You did a talk with 514Talks. You mentioned that you wanted to do a lot with your lived experiences so what would you say to someone who is looking to address societal barriers with lived experiences alone. Much of the time you need education, money, funding or other barriers to make changes but not everyone has these “keys” to enter certain spaces.
Figure out how to marry those lived experiences with some skill that you have. Those skills don’t have to be academic or what you’d learn in school. They won’t even necessarily be skills that people think of as skills. If you’re someone who is an artist or if you worked in a warehouse moving boxes, or if you work as a professor or a student- whatever it is you wind up doing, you pick up abilities in how you spend your time, even if it’s just being really good at social media for example. You could also be a good orator. The key is to connect your lived experience with what you’re able to share with the world in terms of your abilities.
If you’re a welder or a carpenter and you take your lived experiences and combine those things, you could become a fantastic mentor and advocate for unions, and create space for young people and underrepresented communities to play a role in labor in organizing. We look at people in the trades and often don’t think of them as political actors, but they actually have an incredible influence by combining their insights on how people experience the world with the skills they have to open up new doors for people who might not have those doors opened otherwise.

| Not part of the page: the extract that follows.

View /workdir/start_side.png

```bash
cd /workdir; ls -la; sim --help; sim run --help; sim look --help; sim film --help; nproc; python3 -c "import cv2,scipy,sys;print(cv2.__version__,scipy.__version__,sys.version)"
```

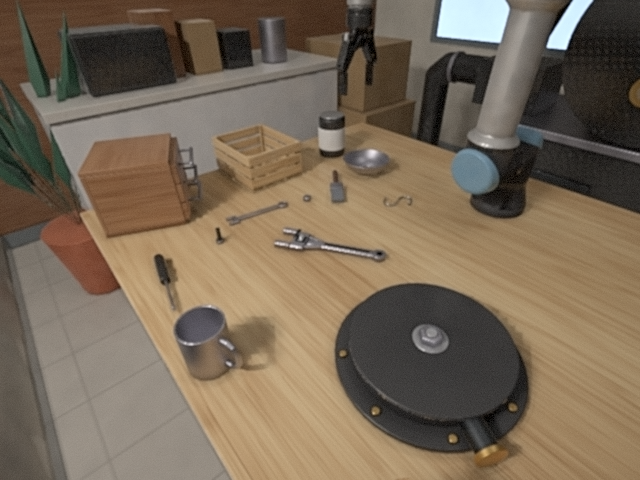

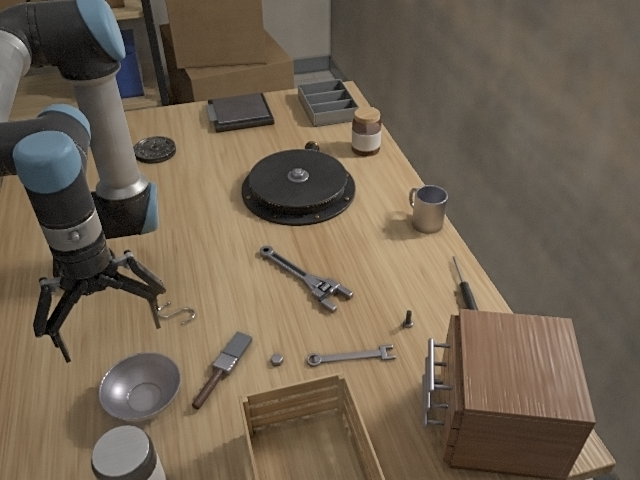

The place we want to get to is that we’ve woven in the experiences of a diverse range of people in our society into the way our society functions, without leaving lived experiences on the margin where people don’t have a choice about being invited in or not. We want to get to a point where we make a choice and talk about life but it’s actually just baked into life itself.
What was your favorite part of writing the book and the process of putting it all together?
My favorite part was probably going to Belgium and doing the research on the ground there because the other parts of the book are so personal and weren’t the easiest to write. I really liked going to Belgium for the research though because I felt like there was a chance to take my personal insights and research, applying it to a place I’ve had little knowledge or experience, focusing on the similarities between people who might perceive themselves or be viewed by others as very different from each other.
I’m a big believer in trying to tell stories in a way that encourage empathy and action, so that you’ll want to see how relatable someone’s life is to your own, but what action could you take to make society better for yourself but also others at the same time. Belgium was where I got to think of these experiences and issues outside of myself. We sometimes want to believe that we and our issues are so unique that it’s hard for other people to understand us.
We do have problems in Brampton, Toronto, Canada, the United States and North America. But that doesn’t mean it’s so hard for other people to understand those problems, nor is it so hard for us to understand problems that people on the other side of the Atlantic might have. That part of the book pushes me to think differently and I hope that it does the same for others.